MANILA, Philippines – State pension fund Government Service Insurance System (GSIS) is interested in acquiring as much as 49 percent stake in Philamlife, which is being offered for sale by its troubled US-based parent company American International Group or AIG.
“We are looking to be a strategic investor. We can acquire anywhere between one percent and 49 percent but we have to look at their books,” GSIS president and general manager Winston Garcia told reporters yesterday.
The GSIS chief said acquiring AIG’s Philippine assets would complement the pension fund’s insurance business.
AIG has yet to issue an update on its bid to sell its Philippine subsidiary.
Garcia said that GSIS has already inquired on the “numbers” or the price of the Philippine assets of AIG, considered until recently a crown jewel in the global insurance industry.
AIG had earlier announced its plan to dispose of some assets including Philamlife to pay $85 billion debt to the US government.
Garcia noted that Philamlife remains a formidable player in the life insurance market and that acquiring it would strengthen GSIS.
The GSIS chief also said that in these uncertain times, it may be viable to consider other acquisitions.
“The best time to buy is when there is blood on the streets,” Garcia earlier said, referring to the financial meltdown in the US brought about by the credit crunch in its home mortgage market.
“We’re looking at all opportunities,” he said.
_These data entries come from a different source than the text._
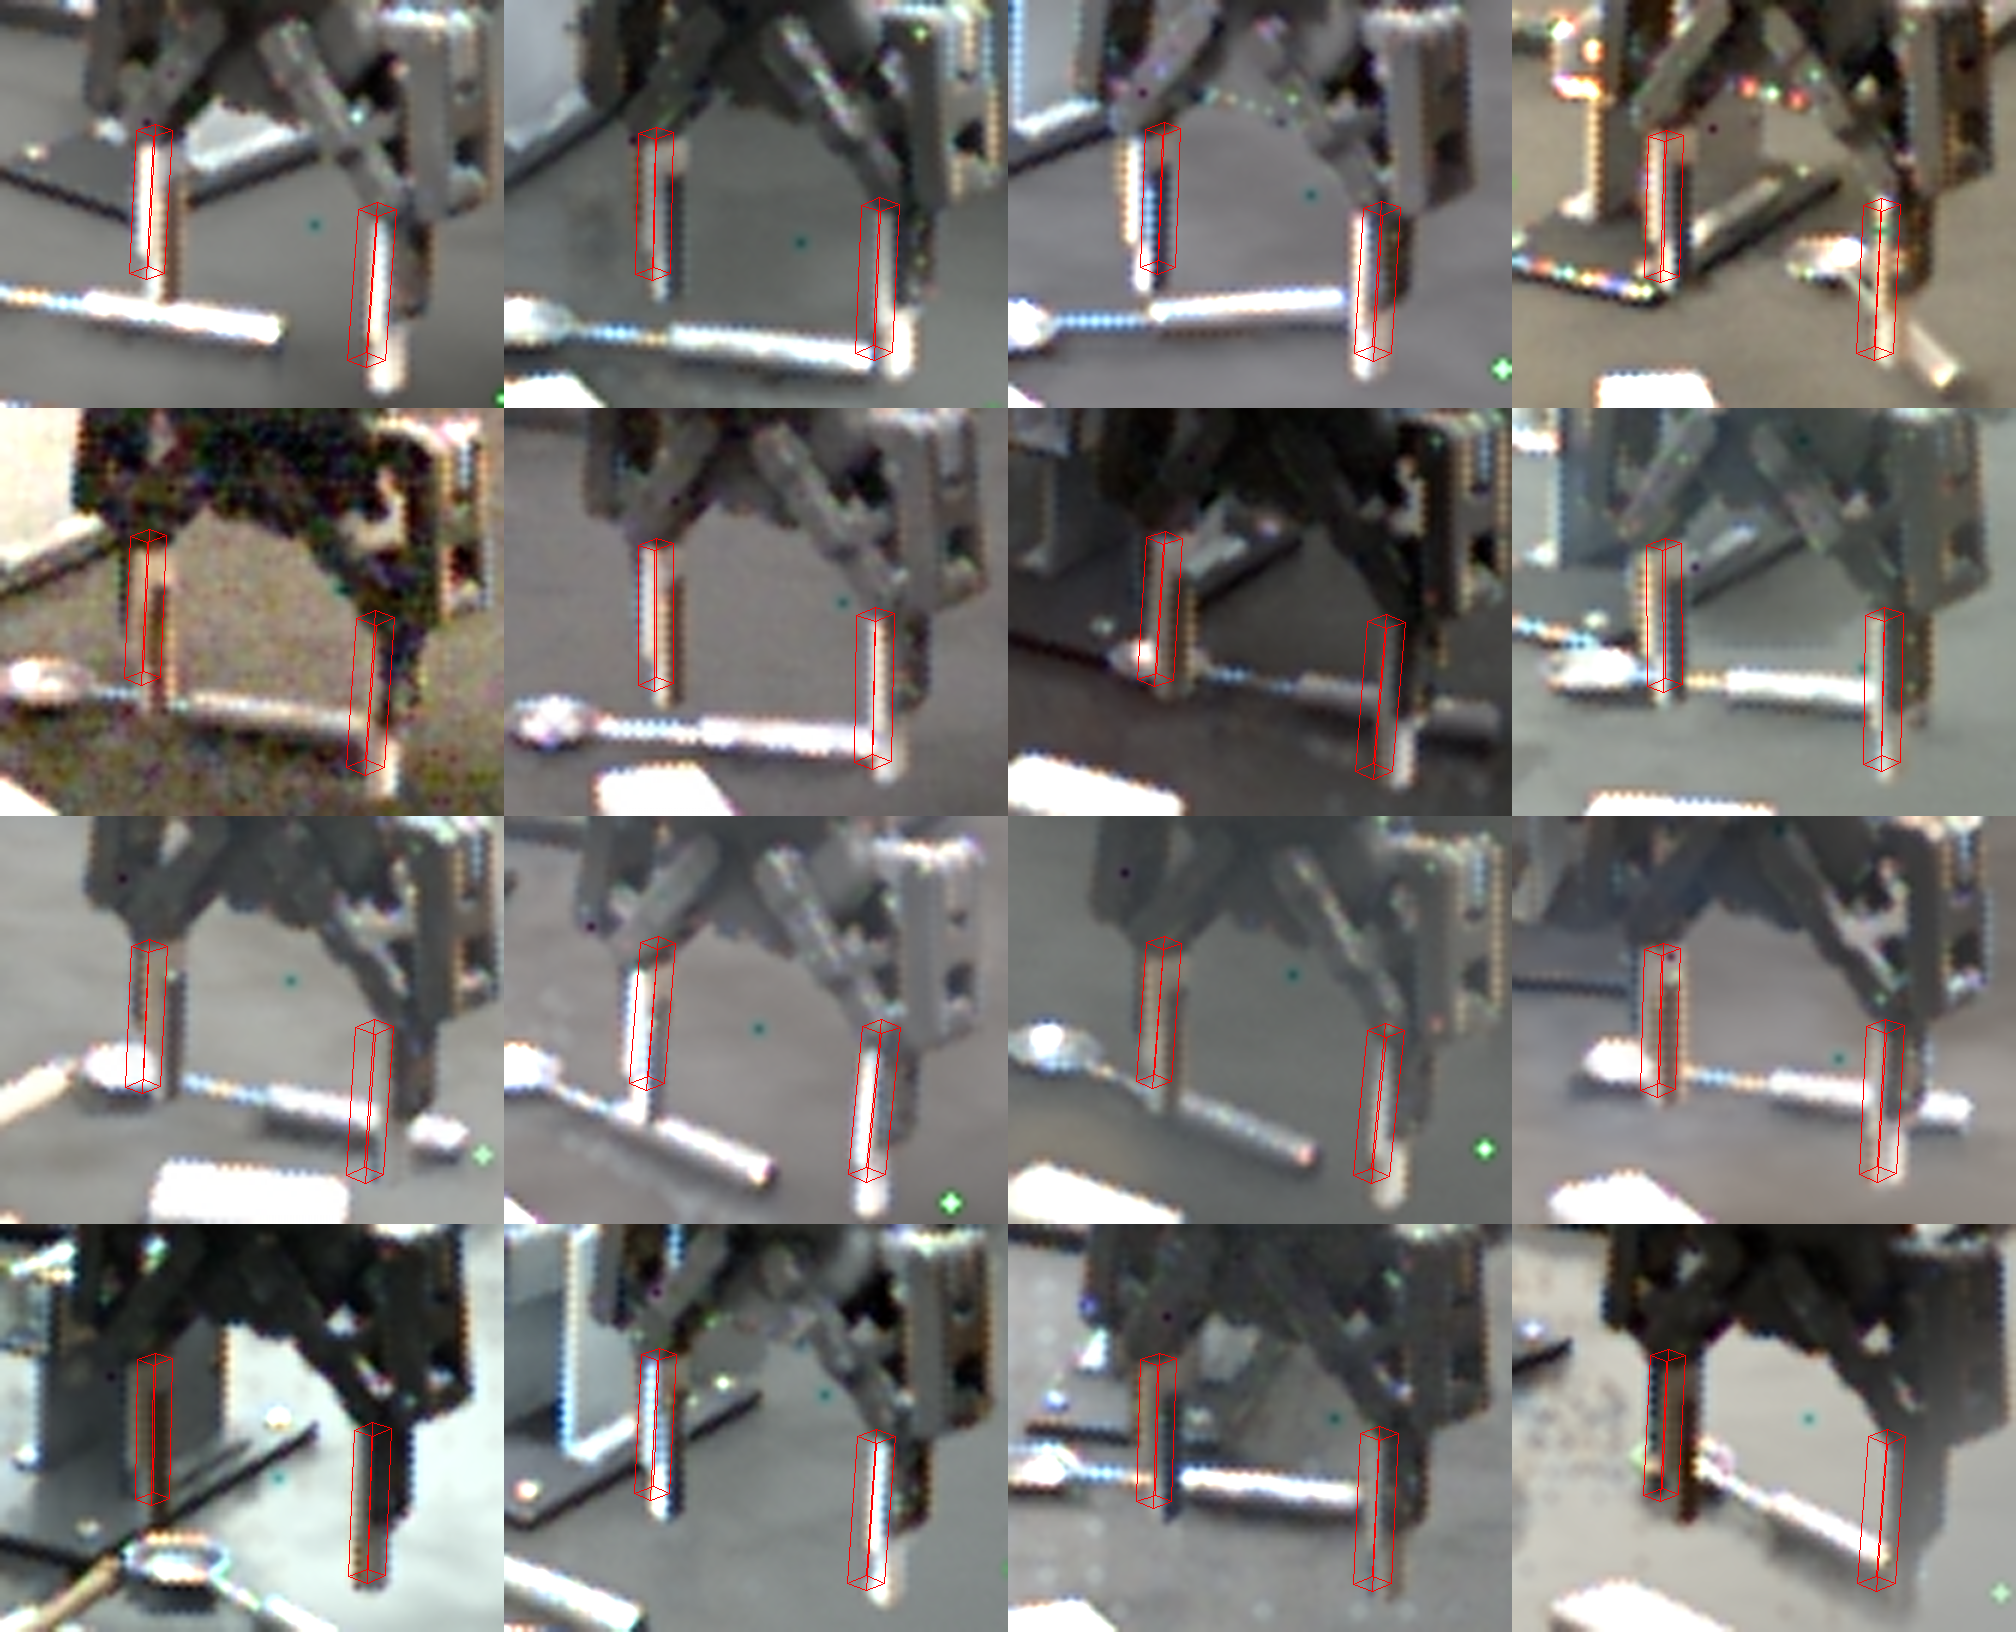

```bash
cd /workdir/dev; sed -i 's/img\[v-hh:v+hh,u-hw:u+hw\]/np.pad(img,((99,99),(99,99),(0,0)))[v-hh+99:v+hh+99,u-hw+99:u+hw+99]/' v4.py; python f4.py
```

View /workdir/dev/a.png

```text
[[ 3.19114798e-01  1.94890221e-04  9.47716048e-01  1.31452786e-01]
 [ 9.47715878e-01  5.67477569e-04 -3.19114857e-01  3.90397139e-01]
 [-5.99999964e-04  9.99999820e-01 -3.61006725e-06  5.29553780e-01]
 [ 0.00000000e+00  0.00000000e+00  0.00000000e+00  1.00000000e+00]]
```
Earlier, Philamlife said that nearly 10 local and foreign groups including the Yuchengco family have expressed interest in acquiring the company.
The Ayala Group, the country’s biggest conglomerate, has also signified interest in Philamlife.
Philamlife is the country’s largest insurance company, offering healthcare insurance, pre-need plans, asset management and other services.
AIG’s financial debacle, as well as that of Lehman Brothers and Merrill Lynch, has sent shockwaves across the globe leaving giant markets in disarray and raising the specter of a global recession.
Philippine officials initially downplayed the crisis saying local financial institutions had little or no investment in the troubled US institutions.
But as the crisis unraveled, officials took steps to address its possible impact on the country’s exports and on remittances from Filipino workers overseas.